Onda de violência leva sindicato dos ônibus a
proibir o transporte entre as 18h e as 5h; caos teve início com a
situação dos presídios, de onde os detentos determinaram assaltos,
saques e estupros, além de ataques aos coletivos; procurador-geral da
República, Rodrigo Janot, já cobrou medidas concretas da governadora
Roseana Sarney, que tem até segunda-feira para apresentar respostas
diante da crise; menina de seis anos está internada em estado
gravíssimo, com 90% do corpo queimado
247 - A onda de
violência em São Luís, que culminou com os ataques a quatro ônibus na
última sexta-feira, deixará a população sem transporte entre as 18h e as
5h. A decisão foi tomada pelo Sindicato dos Trabalhadores do Transporte
Rodoviário do Estado do Maranhão, em reunião ocorrida neste sábado.

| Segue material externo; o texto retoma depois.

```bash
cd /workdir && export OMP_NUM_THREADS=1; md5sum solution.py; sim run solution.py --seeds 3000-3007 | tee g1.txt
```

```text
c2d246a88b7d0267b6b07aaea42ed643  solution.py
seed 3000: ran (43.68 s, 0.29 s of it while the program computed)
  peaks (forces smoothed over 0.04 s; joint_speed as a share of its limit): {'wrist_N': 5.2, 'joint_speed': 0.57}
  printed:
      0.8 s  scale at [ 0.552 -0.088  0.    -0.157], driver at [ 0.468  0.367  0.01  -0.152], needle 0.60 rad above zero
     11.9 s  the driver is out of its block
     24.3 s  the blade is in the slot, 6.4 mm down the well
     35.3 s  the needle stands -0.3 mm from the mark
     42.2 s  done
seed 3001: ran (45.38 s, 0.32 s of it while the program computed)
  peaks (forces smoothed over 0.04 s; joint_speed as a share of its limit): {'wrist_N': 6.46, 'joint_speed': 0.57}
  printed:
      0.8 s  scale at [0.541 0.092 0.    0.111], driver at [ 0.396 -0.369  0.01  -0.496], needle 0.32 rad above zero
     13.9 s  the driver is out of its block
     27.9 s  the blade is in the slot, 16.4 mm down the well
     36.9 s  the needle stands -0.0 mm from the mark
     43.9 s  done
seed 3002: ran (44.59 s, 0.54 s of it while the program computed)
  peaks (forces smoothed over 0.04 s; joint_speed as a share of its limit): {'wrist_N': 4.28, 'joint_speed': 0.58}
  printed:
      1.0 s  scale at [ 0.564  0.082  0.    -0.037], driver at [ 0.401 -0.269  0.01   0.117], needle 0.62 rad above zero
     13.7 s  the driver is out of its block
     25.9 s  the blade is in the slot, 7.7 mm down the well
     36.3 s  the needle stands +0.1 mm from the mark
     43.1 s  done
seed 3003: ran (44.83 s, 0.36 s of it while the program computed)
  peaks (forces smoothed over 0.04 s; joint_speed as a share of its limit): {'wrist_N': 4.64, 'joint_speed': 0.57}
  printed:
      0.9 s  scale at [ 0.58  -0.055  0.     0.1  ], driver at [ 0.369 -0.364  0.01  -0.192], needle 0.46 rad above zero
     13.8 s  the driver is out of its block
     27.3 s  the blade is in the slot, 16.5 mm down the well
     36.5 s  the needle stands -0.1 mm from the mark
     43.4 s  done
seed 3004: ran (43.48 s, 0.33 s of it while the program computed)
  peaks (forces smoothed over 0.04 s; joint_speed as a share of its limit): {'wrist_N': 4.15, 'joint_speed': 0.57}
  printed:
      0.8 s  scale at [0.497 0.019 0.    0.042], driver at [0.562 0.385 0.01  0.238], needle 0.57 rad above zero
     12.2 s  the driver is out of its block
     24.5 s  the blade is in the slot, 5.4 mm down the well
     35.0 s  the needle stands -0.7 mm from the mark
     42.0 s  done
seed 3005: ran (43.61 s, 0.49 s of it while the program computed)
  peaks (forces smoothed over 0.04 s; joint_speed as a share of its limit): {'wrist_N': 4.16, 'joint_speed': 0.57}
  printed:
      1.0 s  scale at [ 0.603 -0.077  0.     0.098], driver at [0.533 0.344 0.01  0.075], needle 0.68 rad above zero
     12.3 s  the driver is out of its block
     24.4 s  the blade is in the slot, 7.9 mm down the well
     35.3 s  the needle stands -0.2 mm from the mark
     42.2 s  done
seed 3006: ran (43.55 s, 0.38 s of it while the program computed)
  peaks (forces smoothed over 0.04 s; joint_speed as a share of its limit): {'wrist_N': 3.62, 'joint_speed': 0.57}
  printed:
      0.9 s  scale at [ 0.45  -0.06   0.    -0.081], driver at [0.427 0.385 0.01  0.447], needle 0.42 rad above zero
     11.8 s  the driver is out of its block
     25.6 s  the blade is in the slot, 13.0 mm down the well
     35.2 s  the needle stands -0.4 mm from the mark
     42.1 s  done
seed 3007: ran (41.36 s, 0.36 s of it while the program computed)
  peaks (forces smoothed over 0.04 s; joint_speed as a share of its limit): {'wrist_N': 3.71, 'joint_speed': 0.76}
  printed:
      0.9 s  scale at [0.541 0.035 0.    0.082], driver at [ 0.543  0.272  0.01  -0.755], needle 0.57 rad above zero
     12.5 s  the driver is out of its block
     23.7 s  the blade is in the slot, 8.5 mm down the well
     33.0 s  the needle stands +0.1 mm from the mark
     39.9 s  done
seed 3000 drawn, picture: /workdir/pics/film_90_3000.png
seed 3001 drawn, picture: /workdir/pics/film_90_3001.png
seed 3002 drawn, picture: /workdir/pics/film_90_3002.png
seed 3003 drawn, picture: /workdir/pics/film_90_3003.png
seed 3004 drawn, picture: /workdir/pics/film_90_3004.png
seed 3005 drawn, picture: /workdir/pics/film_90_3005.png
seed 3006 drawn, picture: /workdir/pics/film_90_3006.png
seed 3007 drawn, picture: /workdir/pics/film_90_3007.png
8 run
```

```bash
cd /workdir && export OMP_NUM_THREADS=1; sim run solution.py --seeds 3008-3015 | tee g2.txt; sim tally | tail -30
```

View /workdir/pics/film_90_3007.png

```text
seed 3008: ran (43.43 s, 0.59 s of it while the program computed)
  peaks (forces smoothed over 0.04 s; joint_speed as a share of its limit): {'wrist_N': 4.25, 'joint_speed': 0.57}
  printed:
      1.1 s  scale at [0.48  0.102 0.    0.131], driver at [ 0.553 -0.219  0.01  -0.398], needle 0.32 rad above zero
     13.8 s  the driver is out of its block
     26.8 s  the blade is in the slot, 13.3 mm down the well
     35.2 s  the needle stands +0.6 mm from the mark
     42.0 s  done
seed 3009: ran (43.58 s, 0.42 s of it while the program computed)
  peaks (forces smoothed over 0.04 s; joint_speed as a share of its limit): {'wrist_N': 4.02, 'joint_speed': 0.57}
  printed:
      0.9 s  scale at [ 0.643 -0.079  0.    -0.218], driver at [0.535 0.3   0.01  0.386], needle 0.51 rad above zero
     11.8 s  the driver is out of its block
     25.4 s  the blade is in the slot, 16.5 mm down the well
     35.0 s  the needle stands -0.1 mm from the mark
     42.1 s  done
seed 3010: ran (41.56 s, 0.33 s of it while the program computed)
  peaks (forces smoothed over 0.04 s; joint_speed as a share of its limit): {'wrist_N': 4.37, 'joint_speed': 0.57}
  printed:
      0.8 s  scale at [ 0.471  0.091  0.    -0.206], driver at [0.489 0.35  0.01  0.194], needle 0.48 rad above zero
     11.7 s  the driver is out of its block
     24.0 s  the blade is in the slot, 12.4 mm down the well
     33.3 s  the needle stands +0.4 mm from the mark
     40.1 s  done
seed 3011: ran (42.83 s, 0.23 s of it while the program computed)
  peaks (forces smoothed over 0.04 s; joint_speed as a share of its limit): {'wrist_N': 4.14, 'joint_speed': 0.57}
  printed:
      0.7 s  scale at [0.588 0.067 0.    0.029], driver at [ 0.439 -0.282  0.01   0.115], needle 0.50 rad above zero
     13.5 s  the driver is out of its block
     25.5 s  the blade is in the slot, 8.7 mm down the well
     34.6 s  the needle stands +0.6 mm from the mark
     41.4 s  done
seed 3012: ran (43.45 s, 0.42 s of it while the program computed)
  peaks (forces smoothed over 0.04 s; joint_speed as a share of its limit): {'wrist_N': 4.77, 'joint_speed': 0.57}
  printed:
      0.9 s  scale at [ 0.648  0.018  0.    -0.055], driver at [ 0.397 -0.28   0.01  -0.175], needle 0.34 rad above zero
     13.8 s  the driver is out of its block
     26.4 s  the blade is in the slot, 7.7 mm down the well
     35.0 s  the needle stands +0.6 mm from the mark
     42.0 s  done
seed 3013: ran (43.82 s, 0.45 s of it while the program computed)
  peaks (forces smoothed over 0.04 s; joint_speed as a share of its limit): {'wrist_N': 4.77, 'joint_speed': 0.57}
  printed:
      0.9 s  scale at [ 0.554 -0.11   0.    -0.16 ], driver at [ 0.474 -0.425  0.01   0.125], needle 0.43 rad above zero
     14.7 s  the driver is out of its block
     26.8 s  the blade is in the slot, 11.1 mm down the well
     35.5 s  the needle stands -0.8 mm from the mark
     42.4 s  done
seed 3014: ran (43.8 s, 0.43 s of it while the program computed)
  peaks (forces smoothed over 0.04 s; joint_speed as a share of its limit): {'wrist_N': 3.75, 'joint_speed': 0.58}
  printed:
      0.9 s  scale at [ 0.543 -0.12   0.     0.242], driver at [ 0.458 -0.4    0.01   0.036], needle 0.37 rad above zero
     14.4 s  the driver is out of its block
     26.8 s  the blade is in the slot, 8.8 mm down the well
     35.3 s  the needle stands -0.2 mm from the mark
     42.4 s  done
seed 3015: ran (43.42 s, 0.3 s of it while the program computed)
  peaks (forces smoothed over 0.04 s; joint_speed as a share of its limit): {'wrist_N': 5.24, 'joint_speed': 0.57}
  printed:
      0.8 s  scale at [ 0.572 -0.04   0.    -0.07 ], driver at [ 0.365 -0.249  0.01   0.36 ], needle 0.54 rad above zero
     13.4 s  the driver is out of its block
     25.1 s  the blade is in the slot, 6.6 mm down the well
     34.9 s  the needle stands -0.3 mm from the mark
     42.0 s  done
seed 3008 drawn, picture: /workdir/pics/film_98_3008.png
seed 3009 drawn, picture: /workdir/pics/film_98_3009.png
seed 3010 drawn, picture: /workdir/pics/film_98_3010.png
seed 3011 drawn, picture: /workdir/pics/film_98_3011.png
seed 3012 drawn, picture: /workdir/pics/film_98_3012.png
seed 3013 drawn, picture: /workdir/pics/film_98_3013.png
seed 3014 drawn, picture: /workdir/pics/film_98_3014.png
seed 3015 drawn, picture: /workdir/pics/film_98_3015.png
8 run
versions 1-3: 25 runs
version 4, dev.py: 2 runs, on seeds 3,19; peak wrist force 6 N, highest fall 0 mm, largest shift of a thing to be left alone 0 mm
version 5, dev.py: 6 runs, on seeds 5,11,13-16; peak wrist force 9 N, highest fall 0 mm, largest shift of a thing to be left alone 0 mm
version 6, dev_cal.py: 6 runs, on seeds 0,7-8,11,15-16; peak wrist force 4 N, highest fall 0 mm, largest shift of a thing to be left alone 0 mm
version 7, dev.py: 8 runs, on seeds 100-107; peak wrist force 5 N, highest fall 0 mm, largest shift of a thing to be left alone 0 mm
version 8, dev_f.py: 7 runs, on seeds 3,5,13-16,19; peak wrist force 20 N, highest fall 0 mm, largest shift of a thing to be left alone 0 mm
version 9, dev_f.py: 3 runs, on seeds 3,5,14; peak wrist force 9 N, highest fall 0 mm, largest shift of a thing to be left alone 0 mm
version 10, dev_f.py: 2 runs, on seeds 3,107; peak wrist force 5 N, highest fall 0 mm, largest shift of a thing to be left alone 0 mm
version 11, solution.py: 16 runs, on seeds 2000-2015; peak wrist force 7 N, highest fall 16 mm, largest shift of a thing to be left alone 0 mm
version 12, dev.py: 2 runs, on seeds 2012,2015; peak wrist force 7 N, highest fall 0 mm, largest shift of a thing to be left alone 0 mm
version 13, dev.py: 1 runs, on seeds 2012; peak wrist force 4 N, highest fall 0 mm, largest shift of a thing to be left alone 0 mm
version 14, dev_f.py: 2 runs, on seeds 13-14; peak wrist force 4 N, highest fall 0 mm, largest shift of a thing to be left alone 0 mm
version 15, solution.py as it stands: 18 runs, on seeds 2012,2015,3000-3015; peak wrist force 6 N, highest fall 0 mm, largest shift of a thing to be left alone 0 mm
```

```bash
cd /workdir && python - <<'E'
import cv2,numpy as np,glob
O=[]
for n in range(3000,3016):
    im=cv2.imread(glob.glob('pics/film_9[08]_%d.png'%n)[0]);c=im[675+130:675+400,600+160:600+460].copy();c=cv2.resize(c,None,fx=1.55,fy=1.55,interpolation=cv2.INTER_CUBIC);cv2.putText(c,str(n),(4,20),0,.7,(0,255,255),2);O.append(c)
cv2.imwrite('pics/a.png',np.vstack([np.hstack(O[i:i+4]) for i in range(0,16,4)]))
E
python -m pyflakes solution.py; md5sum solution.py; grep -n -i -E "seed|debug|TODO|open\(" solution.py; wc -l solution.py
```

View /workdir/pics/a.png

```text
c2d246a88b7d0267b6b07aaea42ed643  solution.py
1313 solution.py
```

Os ataques aos ônibus que foram incendiados deixaram uma criança de seis anos em estado gravíssimo, com 90% do corpo queimado.
A crise é reflexo do caos
penitenciário no Maranhão. No presídio de Pedrinhas, dois detentos foram
assassinados em 2014 e 60 foram mortos no ano passado – alguns chegaram
a ser decapitados. Do presídio, os detentos ordenaram assaltos, saques
estupros e os ataque aos ônibus.
Diante da crise, o procurador-geral
da República, Rodrigo Janot, deu prazo até segunda-feira para que a
governadora Roseana Sarney apresente medidas concretas para conter a
violência.
Leia, abaixo, reportagem da Agência Brasil a respeito:
Governadora tem até segunda para explicar violência nos presídios do Maranhão
Thais Araujo
Repórter da Agência Brasil
Brasília - A
governadora do Maranhão, Roseana Sarney, tem até segunda-feira (6) para
prestar informações ao procurador-geral da República, Rodrigo Janot,
sobre as providências tomadas para evitar novas mortes no Complexo
Penitenciário de Pedrinhas, em São Luís.
Este ano, dois detentos morreram
no interior do presídio. Um deles foi encontrado morto em uma cela de
triagem com sinais estrangulamento e o outro foi vítima de golpes de uma
arma artesanal com ponta de ferro aguda, semelhante a uma
lança (chuço), durante briga de integrantes de uma facção criminosa.
No ano passado, 60 pessoas morreram
no interior do presídio, segundo relatório do Conselho Nacional de
Justiça (CNJ). O documento foi produzido com base em inspeções no
sistema prisional do Maranhão, em parceria com o Conselho Nacional do
Ministério Público (CNMP), presidido por Janot. O pedido de
informações foi encaminhado pelo procurador-geral no dia 19 de
dezembro, após a morte de cinco presos – três deles decapitados - em uma
briga entre facções no Centro de Detenção Provisória de Pedrinhas.
As respostas da governadora poderão
subsidiar um eventual pedido de intervenção federal no estado devido à
situação dos presídios. O possível pedido também levará em conta o
relatório do CNJ, que destaca a necessidade de se intensificar a
cobrança, para que as autoridades maranhenses cumpram as recomendações
feitas pelo próprio Conselho, pelo CNMP e pela Comissão Interamericana
de Direitos Humanos da Organização dos Estados Americanos (OEA).
Em dezembro, também em razão das
mortes provocadas por brigas entre facções rivais em Pedrinhas, a OEA
pediu ao governo brasileiro a redução imediata da superlotação das penitenciárias maranhenses e a investigação dos homicídios ocorridos.
Na noite de ontem (3), foram
registrados quatro atos de vandalismo envolvendo incêndio a ônibus em
São Luís. Na avaliação das autoridades, os ataques foram em reação às
medidas adotadas para combater a criminalidade nas unidades prisionais
da capital, que receberam reforço da Polícia Militar no fim de dezembro. O governo maranhense informou que identificou os mandantes e os executores dos atos.
Em nota divulgada em seu site, o
governo reafirma que "não compactua com atos de violência e que continua
agindo em conjunto com todos os setores e órgãos que atuam na defesa
dos direitos humanos e daqueles que promovem a garantia da justiça e
segurança", e informa que a Polícia Militar está adotando providências
complementares nas unidades prisionais de São Luís, entre elas "a
ampliação da vigilância com videomonitoramento, a intensificação das
revistas nas celas e o aumento da fiscalização interna com o Batalhão de
Choque e da fiscalização externa com rondas".